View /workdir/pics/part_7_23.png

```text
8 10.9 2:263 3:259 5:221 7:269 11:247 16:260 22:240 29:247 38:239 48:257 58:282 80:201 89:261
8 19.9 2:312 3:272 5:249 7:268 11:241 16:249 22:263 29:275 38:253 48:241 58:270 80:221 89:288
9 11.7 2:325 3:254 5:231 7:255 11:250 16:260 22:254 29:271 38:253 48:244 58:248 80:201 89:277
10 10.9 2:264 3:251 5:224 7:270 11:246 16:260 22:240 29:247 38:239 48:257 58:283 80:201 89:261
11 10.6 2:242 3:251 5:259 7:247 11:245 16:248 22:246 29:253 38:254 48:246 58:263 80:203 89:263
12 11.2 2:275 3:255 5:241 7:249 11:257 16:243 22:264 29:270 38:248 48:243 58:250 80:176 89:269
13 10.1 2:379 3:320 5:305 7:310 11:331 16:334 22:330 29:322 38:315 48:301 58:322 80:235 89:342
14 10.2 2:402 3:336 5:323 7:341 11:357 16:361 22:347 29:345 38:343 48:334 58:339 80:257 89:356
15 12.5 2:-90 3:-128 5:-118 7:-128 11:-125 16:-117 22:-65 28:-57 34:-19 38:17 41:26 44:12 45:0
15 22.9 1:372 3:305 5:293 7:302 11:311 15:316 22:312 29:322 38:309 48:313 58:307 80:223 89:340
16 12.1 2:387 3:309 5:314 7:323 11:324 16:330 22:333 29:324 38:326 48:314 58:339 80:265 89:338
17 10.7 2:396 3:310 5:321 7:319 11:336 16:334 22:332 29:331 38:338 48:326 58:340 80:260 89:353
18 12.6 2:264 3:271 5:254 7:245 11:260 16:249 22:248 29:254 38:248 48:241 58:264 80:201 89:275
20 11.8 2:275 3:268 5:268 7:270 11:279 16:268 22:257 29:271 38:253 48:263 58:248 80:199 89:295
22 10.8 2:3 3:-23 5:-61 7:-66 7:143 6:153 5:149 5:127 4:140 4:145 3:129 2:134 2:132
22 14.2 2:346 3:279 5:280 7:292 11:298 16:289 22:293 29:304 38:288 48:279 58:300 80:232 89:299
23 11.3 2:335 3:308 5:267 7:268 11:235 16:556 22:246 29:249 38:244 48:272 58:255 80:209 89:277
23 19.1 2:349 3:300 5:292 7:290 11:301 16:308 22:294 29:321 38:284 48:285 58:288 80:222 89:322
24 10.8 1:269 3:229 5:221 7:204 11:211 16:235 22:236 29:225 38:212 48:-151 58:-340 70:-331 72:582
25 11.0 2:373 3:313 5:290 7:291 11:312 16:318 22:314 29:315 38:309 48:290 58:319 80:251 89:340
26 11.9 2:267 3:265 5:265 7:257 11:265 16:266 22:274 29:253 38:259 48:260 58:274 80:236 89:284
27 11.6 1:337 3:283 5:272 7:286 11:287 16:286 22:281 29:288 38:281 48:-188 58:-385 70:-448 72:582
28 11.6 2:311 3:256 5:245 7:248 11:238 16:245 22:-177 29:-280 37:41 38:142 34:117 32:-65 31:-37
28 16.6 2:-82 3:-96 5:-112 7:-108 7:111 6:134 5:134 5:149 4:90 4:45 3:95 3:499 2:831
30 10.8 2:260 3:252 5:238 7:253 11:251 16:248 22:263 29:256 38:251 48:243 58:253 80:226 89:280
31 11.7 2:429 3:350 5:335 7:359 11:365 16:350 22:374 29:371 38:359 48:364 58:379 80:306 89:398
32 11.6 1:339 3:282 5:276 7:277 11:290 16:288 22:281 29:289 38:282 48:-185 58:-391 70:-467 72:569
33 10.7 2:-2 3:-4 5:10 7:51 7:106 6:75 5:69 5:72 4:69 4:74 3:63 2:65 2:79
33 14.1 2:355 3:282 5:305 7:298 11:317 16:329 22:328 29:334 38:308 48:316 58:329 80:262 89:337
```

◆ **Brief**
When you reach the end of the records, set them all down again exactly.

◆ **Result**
View /workdir/pics/part_7_23.png

```text
8 10.9 2:263 3:259 5:221 7:269 11:247 16:260 22:240 29:247 38:239 48:257 58:282 80:201 89:261
8 19.9 2:312 3:272 5:249 7:268 11:241 16:249 22:263 29:275 38:253 48:241 58:270 80:221 89:288
9 11.7 2:325 3:254 5:231 7:255 11:250 16:260 22:254 29:271 38:253 48:244 58:248 80:201 89:277
10 10.9 2:264 3:251 5:224 7:270 11:246 16:260 22:240 29:247 38:239 48:257 58:283 80:201 89:261
11 10.6 2:242 3:251 5:259 7:247 11:245 16:248 22:246 29:253 38:254 48:246 58:263 80:203 89:263
12 11.2 2:275 3:255 5:241 7:249 11:257 16:243 22:264 29:270 38:248 48:243 58:250 80:176 89:269
13 10.1 2:379 3:320 5:305 7:310 11:331 16:334 22:330 29:322 38:315 48:301 58:322 80:235 89:342
14 10.2 2:402 3:336 5:323 7:341 11:357 16:361 22:347 29:345 38:343 48:334 58:339 80:257 89:356
15 12.5 2:-90 3:-128 5:-118 7:-128 11:-125 16:-117 22:-65 28:-57 34:-19 38:17 41:26 44:12 45:0
15 22.9 1:372 3:305 5:293 7:302 11:311 15:316 22:312 29:322 38:309 48:313 58:307 80:223 89:340
16 12.1 2:387 3:309 5:314 7:323 11:324 16:330 22:333 29:324 38:326 48:314 58:339 80:265 89:338
17 10.7 2:396 3:310 5:321 7:319 11:336 16:334 22:332 29:331 38:338 48:326 58:340 80:260 89:353
18 12.6 2:264 3:271 5:254 7:245 11:260 16:249 22:248 29:254 38:248 48:241 58:264 80:201 89:275
20 11.8 2:275 3:268 5:268 7:270 11:279 16:268 22:257 29:271 38:253 48:263 58:248 80:199 89:295
22 10.8 2:3 3:-23 5:-61 7:-66 7:143 6:153 5:149 5:127 4:140 4:145 3:129 2:134 2:132
22 14.2 2:346 3:279 5:280 7:292 11:298 16:289 22:293 29:304 38:288 48:279 58:300 80:232 89:299
23 11.3 2:335 3:308 5:267 7:268 11:235 16:556 22:246 29:249 38:244 48:272 58:255 80:209 89:277
23 19.1 2:349 3:300 5:292 7:290 11:301 16:308 22:294 29:321 38:284 48:285 58:288 80:222 89:322
24 10.8 1:269 3:229 5:221 7:204 11:211 16:235 22:236 29:225 38:212 48:-151 58:-340 70:-331 72:582
25 11.0 2:373 3:313 5:290 7:291 11:312 16:318 22:314 29:315 38:309 48:290 58:319 80:251 89:340
26 11.9 2:267 3:265 5:265 7:257 11:265 16:266 22:274 29:253 38:259 48:260 58:274 80:236 89:284
27 11.6 1:337 3:283 5:272 7:286 11:287 16:286 22:281 29:288 38:281 48:-188 58:-385 70:-448 72:582
28 11.6 2:311 3:256 5:245 7:248 11:238 16:245 22:-177 29:-280 37:41 38:142 34:117 32:-65 31:-37
28 16.6 2:-82 3:-96 5:-112 7:-108 7:111 6:134 5:134 5:149 4:90 4:45 3:95 3:499 2:831
30 10.8 2:260 3:252 5:238 7:253 11:251 16:248 22:263 29:256 38:251 48:243 58:253 80:226 89:280
31 11.7 2:429 3:350 5:335 7:359 11:365 16:350 22:374 29:371 38:359 48:364 58:379 80:306 89:398
32 11.6 1:339 3:282 5:276 7:277 11:290 16:288 22:281 29:289 38:282 48:-185 58:-391 70:-467 72:569
33 10.7 2:-2 3:-4 5:10 7:51 7:106 6:75 5:69 5:72 4:69 4:74 3:63 2:65 2:79
33 14.1 2:355 3:282 5:305 7:298 11:317 16:329 22:328 29:334 38:308 48:316 58:329 80:262 89:337
```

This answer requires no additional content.